With historic low unemployment, a need for candidates with evolving skills is driving a national movement.

Skilled Through Alternative Routes, or STARs, refers to the estimated 70 million workers ages 25 and older who are active members of the workforce and have a high school diploma but no bachelor’s degree. Instead, they have gained valuable on-the-job experience through the military, community college or other alternative jobs.

Could this be the workforce of the future?

Skills-Based Hiring in Theory

In my role as a practice leader of a global recruiting firm, I am seeing increasing numbers of employers, overwhelmed by prolonged job openings and too few applicants meeting rigid requirements, embracing a more holistic approach to hiring—one that considers education, skills, experience and, perhaps most of all, potential.

A decade ago, there was no need for this kind of thinking because employers had their pick of degreed applicants with a few years of experience and perhaps a certificate. Today, the supply is low, and for all industries—from semiconductors and renewable energy to health care and construction— hiring is at crisis proportions.

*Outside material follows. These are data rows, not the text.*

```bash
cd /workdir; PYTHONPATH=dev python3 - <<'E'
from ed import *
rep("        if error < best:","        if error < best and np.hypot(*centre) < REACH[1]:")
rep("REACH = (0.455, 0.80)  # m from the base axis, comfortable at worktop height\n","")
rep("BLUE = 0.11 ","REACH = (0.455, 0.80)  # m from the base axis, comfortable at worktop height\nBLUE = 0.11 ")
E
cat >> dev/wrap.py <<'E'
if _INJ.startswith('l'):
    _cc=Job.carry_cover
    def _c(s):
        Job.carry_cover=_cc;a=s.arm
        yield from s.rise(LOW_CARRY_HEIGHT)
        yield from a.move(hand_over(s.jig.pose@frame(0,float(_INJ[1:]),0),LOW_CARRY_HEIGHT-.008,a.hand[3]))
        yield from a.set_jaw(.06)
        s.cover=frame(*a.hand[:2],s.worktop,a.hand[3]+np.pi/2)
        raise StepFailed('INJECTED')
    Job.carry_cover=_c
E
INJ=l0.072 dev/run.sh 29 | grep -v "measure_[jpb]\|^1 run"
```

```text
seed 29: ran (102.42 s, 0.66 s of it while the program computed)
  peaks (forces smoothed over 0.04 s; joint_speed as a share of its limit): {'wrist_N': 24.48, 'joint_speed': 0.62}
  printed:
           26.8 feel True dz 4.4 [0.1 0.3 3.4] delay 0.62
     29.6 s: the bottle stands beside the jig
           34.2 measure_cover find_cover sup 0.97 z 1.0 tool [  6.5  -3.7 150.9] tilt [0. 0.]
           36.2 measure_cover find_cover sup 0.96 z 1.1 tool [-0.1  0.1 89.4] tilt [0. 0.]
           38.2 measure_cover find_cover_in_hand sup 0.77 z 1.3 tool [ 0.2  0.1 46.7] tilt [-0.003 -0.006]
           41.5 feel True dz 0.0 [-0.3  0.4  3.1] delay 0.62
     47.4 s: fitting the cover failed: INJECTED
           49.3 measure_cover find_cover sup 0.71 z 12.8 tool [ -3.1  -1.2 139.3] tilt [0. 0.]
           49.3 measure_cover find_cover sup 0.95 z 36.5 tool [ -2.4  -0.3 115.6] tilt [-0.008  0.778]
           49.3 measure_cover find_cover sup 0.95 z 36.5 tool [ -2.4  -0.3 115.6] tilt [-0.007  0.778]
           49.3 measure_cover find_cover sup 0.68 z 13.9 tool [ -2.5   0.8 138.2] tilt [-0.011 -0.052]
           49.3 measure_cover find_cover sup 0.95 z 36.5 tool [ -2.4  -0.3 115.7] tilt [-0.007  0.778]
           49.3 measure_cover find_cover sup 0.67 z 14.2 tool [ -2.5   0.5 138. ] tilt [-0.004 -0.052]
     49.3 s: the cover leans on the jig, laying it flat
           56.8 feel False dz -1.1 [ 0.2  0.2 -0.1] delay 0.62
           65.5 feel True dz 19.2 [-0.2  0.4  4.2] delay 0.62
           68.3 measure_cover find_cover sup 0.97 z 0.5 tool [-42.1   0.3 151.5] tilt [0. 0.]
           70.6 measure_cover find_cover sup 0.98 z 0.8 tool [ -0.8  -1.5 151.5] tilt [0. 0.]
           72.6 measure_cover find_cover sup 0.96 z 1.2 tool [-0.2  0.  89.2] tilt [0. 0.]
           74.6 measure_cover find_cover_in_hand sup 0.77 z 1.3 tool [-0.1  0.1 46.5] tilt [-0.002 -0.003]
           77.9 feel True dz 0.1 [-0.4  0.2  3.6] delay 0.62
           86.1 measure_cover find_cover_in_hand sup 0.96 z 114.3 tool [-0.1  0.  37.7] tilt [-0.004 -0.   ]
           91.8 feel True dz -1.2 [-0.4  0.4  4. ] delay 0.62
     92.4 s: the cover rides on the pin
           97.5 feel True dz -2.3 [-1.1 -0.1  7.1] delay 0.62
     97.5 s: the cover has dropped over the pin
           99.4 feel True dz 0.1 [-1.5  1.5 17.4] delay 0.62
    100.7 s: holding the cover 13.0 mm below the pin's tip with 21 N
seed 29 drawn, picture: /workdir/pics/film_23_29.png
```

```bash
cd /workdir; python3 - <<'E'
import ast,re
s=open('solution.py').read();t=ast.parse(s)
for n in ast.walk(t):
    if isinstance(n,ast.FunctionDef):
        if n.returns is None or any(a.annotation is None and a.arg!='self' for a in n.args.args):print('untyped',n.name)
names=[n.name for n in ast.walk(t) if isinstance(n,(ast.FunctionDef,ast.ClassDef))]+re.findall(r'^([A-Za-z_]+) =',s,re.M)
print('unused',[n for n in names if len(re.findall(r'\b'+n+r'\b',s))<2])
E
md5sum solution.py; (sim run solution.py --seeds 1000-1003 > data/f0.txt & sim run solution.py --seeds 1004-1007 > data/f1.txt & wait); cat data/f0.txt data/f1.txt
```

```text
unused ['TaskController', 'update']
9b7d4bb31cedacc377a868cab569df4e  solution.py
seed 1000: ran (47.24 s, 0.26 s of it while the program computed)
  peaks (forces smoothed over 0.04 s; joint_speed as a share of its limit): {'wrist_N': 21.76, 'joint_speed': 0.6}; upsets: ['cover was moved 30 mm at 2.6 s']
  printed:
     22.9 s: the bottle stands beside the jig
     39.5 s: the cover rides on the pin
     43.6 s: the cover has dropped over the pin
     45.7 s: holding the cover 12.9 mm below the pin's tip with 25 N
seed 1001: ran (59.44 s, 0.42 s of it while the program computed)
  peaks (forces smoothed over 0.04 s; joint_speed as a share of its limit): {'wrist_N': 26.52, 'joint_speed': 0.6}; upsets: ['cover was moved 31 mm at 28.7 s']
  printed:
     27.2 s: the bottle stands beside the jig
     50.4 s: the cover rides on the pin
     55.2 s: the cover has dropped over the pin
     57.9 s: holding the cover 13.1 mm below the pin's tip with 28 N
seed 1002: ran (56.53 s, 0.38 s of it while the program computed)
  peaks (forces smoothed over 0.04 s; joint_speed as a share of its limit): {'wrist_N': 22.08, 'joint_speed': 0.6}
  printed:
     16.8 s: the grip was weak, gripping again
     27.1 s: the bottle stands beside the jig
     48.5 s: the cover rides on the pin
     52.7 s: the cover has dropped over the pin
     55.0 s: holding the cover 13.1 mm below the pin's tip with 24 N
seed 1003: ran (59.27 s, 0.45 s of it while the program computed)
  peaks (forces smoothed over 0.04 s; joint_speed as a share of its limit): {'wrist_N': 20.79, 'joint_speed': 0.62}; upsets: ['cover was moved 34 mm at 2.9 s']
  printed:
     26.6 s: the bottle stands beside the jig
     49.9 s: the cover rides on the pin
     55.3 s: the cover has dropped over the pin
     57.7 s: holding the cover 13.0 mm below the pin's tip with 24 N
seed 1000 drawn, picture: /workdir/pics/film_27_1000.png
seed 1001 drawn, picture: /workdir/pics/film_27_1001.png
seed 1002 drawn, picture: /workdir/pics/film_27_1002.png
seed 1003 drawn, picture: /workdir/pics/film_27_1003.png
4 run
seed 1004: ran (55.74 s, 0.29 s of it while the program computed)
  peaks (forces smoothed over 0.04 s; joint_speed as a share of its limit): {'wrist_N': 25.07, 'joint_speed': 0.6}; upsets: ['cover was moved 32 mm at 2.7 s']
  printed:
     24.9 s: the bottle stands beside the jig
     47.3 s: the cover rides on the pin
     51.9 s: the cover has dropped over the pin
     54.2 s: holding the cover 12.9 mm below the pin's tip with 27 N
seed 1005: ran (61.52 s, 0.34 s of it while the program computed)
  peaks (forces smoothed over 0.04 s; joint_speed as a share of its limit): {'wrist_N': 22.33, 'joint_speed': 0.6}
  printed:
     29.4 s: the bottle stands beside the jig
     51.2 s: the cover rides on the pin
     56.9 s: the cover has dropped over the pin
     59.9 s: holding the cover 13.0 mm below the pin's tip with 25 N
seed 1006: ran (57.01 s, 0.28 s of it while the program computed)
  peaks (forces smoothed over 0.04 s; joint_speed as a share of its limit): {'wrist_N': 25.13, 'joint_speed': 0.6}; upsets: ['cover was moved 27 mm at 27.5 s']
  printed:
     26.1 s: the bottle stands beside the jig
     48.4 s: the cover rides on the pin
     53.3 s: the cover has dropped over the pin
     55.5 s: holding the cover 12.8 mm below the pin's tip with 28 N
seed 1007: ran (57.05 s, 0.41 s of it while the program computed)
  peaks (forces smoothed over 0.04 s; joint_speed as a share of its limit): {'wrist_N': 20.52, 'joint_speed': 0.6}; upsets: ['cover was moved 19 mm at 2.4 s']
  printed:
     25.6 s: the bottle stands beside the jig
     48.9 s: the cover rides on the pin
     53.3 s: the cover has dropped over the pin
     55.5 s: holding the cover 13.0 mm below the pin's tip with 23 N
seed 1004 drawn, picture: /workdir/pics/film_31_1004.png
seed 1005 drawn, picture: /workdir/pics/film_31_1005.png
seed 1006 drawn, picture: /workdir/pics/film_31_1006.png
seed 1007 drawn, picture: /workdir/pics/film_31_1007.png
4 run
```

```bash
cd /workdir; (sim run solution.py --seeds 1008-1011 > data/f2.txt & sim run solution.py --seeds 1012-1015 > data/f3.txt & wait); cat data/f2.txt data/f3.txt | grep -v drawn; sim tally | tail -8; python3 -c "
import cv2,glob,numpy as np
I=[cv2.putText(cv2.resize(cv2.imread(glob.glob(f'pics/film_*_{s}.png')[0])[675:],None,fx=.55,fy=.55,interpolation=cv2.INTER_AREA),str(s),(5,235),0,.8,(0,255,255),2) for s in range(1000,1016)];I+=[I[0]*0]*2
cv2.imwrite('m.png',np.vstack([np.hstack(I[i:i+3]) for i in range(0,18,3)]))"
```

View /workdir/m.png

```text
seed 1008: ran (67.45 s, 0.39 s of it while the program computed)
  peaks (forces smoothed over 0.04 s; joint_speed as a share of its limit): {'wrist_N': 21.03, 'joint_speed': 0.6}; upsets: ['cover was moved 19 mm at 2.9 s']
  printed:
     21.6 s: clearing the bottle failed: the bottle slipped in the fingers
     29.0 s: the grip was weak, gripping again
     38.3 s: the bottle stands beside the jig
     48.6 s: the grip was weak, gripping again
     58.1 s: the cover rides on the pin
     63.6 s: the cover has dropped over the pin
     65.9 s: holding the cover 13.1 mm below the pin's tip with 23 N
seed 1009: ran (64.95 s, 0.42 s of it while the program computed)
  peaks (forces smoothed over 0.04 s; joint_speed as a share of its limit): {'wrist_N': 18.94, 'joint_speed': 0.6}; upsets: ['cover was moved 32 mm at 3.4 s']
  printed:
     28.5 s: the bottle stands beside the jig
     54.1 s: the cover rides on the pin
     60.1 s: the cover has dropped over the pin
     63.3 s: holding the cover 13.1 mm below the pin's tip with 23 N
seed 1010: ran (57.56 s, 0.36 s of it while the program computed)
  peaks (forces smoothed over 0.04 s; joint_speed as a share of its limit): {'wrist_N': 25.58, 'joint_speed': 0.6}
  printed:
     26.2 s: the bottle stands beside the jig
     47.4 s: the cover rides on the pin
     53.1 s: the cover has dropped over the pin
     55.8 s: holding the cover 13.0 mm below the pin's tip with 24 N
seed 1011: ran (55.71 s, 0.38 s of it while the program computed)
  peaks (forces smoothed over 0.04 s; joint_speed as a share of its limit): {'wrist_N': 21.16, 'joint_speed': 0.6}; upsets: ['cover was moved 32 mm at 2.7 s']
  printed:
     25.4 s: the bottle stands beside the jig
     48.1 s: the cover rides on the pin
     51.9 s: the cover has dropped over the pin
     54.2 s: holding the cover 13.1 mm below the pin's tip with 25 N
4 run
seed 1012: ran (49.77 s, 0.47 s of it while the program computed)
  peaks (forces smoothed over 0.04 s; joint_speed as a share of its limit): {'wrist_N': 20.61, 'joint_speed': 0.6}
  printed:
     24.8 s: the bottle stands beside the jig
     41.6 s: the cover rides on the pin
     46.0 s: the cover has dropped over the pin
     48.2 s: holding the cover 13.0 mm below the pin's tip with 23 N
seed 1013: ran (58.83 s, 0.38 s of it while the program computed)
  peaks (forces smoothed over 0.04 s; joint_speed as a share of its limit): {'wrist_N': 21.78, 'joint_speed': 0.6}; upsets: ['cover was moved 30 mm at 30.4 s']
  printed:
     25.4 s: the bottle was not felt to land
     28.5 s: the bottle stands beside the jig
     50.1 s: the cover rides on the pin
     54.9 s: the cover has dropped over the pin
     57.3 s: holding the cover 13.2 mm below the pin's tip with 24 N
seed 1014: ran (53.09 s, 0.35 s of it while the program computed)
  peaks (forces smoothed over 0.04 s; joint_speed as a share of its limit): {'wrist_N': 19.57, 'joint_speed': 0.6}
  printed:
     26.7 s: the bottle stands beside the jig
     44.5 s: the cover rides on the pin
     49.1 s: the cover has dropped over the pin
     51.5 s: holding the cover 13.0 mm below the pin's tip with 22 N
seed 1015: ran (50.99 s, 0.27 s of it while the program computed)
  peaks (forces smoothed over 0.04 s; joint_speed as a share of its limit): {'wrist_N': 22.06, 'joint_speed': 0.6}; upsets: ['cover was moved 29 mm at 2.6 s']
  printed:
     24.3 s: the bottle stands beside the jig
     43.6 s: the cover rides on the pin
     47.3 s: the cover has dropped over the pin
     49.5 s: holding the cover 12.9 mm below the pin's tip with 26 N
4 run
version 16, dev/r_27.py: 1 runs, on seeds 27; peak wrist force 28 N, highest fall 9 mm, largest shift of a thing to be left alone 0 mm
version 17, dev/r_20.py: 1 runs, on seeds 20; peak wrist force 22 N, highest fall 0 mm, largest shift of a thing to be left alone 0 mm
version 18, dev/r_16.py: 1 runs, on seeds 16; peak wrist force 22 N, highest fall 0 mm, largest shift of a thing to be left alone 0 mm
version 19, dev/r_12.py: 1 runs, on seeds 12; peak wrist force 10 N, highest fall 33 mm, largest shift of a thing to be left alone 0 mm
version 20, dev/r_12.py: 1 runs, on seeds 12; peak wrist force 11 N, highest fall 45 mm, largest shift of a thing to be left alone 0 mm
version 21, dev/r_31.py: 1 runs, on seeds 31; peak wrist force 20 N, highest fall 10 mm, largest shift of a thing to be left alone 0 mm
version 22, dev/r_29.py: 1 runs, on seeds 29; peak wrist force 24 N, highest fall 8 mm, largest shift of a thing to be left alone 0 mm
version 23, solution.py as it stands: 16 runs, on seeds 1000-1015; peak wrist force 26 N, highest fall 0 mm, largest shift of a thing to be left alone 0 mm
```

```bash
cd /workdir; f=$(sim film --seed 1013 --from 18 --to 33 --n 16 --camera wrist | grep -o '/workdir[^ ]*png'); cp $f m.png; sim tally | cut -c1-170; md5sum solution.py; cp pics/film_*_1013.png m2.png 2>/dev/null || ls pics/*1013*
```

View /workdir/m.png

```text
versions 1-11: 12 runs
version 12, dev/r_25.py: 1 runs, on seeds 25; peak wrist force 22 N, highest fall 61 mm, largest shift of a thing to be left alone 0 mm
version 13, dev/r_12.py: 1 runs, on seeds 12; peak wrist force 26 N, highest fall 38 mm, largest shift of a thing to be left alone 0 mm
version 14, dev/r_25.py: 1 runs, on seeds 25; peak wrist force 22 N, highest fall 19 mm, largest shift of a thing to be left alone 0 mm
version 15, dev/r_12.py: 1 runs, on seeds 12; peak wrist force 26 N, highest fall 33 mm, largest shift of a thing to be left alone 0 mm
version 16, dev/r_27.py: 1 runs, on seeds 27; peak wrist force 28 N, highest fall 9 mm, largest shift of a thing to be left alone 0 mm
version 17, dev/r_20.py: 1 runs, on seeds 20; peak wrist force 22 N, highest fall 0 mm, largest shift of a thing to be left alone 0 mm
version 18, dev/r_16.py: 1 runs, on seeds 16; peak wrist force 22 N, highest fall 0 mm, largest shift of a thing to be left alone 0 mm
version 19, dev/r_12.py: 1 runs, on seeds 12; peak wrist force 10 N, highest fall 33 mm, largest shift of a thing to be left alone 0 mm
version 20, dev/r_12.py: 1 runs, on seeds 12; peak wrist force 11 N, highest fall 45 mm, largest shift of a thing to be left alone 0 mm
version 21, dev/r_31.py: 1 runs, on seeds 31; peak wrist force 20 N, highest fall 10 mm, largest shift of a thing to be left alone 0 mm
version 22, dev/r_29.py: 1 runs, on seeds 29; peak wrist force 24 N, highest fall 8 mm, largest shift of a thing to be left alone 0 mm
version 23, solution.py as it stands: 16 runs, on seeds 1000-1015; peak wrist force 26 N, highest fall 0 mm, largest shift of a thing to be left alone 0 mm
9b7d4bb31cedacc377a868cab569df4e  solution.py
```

Wise hiring leaders are embracing skills-based hiring, which screens candidates for specific competencies, including knowledge of multiple coding languages, over educational background.

A lot can be accomplished when hiring leaders and their recruiting partners think outside the box and are empowered to create a recruitment strategy that employs basic skills-assessment tools and behavior-based interviews to find great people.

Skills-Based Hiring in Action

At Duffy Group, we recently helped a nonprofit fill an opening for a director of development. The budget for the position was small, and a seasoned individual was out of reach. The organization agreed to rethink its job description, listing other desirable skills that might be found in a junior-level person. With qualities like being a self-starter, a great communicator and a ready collaborator, and having an outgoing personality and a passion for the mission, the nonprofit was able to find candidates who could grow into the job.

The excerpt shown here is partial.